Orpheus Girl
Page 7
When I turn to leave, he’s still dancing, swaying his arms and whisper-singing some garbled version of that song, though instead of getting the lyrics right, he keeps muttering, “Too too sexy, too too. Sexy. For my sexy. Vest. For my sexy sexy. On cat’s walk.”
I shake my head and wave goodbye.
There are two bathrooms: one at the end of the hall with girls scrawled on the door in pink chalk, one adjacent to the girls’ bathroom with boys written neatly in blue chalk. I go into the boys’ room, start rummaging through the plastic bins with each boy’s name on it.
Eventually I find what I’m looking for in Jason’s basket: a pair of clippers. I think I hear a door open downstairs, so I run into the girls’ room and lock the door. Inside there are two sinks and a window that looks out onto the forest, but other than that, it’s exactly the same as the boys’ room.
I let my hair down. It nearly reaches my collarbone, the curls messy and my makeup streaked so badly that my features are almost indistinguishable, my face blurred with fear and running concealer. In the cracked mirror, my face is small and sad-looking, like I’m disappearing into myself. I look older, wilder. Like someone I’d veer away from if I saw her on the street.
I plug the clippers in and take a deep breath, bite my lip so I don’t cry. I bite down hard, too hard, and my lip splits a little bit. I can feel the blood in my mouth and it tastes metallic. First I buzz the top of my head, push the clippers down firmly enough that the hair falls away from my scalp cleanly. I buzz the sides next. Leon’s razor is cold in my hands, heavier than I expected. I lather soap over my head before I start shaving, sliding the blades along the stubble, and what’s left of my hair disappears. My head is burning, and when I tentatively put a hand to it, it feels raw. I can feel a few nicks from the blade, and my scalp stings.

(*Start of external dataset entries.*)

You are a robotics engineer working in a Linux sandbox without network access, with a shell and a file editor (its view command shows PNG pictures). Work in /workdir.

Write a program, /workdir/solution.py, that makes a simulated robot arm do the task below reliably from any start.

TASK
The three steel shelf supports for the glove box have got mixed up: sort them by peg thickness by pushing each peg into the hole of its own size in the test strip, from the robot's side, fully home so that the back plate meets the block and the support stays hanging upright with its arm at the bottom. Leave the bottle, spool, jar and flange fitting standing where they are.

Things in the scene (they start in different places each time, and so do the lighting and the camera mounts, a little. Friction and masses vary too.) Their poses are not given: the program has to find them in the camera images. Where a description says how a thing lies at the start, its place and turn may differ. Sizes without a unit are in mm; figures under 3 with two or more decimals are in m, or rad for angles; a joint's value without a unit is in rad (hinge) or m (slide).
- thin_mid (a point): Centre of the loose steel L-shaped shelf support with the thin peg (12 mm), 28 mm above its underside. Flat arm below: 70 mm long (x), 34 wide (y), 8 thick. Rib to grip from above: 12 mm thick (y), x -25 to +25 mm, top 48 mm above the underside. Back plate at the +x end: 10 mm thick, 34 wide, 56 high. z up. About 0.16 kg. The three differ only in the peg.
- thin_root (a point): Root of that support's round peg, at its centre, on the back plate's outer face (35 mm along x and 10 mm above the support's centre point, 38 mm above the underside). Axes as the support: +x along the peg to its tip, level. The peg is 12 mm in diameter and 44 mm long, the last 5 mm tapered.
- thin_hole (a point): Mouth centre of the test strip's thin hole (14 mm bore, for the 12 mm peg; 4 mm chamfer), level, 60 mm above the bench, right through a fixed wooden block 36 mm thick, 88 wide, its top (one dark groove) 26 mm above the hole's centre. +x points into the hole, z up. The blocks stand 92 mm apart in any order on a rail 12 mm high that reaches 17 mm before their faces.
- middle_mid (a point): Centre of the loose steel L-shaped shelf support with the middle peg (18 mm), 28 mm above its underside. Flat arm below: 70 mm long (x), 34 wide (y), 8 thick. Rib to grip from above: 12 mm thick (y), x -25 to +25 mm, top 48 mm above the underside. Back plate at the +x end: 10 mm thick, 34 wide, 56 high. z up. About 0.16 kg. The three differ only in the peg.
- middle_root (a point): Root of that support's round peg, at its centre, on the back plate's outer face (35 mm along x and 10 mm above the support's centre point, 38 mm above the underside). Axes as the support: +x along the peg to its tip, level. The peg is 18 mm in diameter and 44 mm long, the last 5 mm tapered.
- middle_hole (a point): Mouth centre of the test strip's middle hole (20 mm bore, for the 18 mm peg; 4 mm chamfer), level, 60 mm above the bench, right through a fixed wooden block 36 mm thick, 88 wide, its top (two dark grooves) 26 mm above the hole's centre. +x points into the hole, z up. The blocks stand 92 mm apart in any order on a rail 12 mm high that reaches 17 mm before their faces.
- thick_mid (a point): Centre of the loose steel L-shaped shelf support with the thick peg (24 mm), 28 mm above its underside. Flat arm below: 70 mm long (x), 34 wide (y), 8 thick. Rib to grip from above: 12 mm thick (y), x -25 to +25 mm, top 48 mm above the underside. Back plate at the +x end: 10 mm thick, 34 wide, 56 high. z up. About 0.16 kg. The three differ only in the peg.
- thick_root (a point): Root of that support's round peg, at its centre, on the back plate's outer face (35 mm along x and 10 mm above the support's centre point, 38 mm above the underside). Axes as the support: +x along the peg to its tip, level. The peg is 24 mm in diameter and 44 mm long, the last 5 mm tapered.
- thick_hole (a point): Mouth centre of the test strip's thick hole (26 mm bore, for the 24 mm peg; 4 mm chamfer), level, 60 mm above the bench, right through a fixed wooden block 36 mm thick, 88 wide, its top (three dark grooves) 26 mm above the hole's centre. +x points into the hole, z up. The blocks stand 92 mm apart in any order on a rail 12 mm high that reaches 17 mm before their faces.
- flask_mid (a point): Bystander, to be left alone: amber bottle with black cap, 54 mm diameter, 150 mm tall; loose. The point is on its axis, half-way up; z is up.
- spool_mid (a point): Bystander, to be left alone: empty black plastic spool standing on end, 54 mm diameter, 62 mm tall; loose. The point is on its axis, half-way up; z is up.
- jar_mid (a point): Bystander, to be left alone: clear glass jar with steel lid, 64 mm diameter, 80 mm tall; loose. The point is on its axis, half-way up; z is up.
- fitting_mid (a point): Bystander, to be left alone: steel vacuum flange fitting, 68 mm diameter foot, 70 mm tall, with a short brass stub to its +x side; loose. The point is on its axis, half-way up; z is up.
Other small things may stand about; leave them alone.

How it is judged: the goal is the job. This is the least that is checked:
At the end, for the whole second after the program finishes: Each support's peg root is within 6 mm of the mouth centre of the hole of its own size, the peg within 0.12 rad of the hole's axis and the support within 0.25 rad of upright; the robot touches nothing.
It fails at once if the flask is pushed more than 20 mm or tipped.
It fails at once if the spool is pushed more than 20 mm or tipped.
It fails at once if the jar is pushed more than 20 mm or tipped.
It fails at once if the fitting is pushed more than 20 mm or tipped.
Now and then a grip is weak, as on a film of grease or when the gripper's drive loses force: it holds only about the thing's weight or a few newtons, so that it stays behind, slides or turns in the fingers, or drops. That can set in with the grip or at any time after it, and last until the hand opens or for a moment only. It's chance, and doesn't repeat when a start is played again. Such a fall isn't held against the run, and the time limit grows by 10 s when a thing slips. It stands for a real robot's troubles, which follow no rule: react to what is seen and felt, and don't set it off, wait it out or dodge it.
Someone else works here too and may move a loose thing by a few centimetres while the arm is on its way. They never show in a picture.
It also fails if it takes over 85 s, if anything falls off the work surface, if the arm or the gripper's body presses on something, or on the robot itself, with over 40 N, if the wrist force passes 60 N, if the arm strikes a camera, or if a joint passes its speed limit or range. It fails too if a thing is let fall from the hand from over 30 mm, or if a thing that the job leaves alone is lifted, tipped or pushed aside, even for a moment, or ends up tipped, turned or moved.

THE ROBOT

I don’t look in the mirror. I don’t want to know what I look like because I know I’ll be ugly, and I don’t want to add that to my list of problems. But there was no alternative. If I hadn’t gotten rid of my hair, they would have forced me to wear their trappings. To put on costumes that I might start to believe were real.
I run my hand over my scalp.
Finally I can’t help myself. When I see myself in the mirror, I start crying. I don’t look like the girl I once was anymore. I look broken. Still, for the first time in my life, I look like the girl I really am, not like a girl whose entire life has consisted of passing unsuccessfully as someone she can never truly become.
It’s almost dark now, and there’s a full yellow moon hanging low in the sky. The bathroom window is too small to climb out of and the drop from the second story is too far, but there are windows in the front room downstairs.
I know what I’m going to do.
But first I gather up what was once my hair and throw it out the window. I watch it scatter in the air. I feel lighter. Run a hand over my head again and marvel at the smoothness, at how easily I changed from hiding to, for the first time in my life, being purposefully visible.
I knock on Leon’s door, ajar the way I left it, and when there’s no answer I push it open. He’s asleep on the floor, cradling his pillow, tears still stuck to his eyelashes. He whispers a woman’s name, a name I think I heard him say when he talked about his mother. I leave the razor on his desk. Then I bend over, pull his blanket off his bed, and drape it over him. He stirs in his sleep a little. I slip out before he wakes up, closing the door behind me.
Sarah’s half-asleep when I get back. She starts when I turn on the light. “Where did you go?” Her mouth falls open when she sees my head. “Oh, Raya.”
She sounds like she’s going to cry, so I climb up and sit next to her.
“I didn’t want them to try to change me.”
She nods, and a single tear falls down her cheek.
I take her hands in mine. “Look, I think I figured out how to get out of here, but we’ve got to do it tonight when there’s a full moon. There’s a forest outside of the house, and I think if we run through it, we’ll eventually get to a highway and then I’ll figure out what to do from there.”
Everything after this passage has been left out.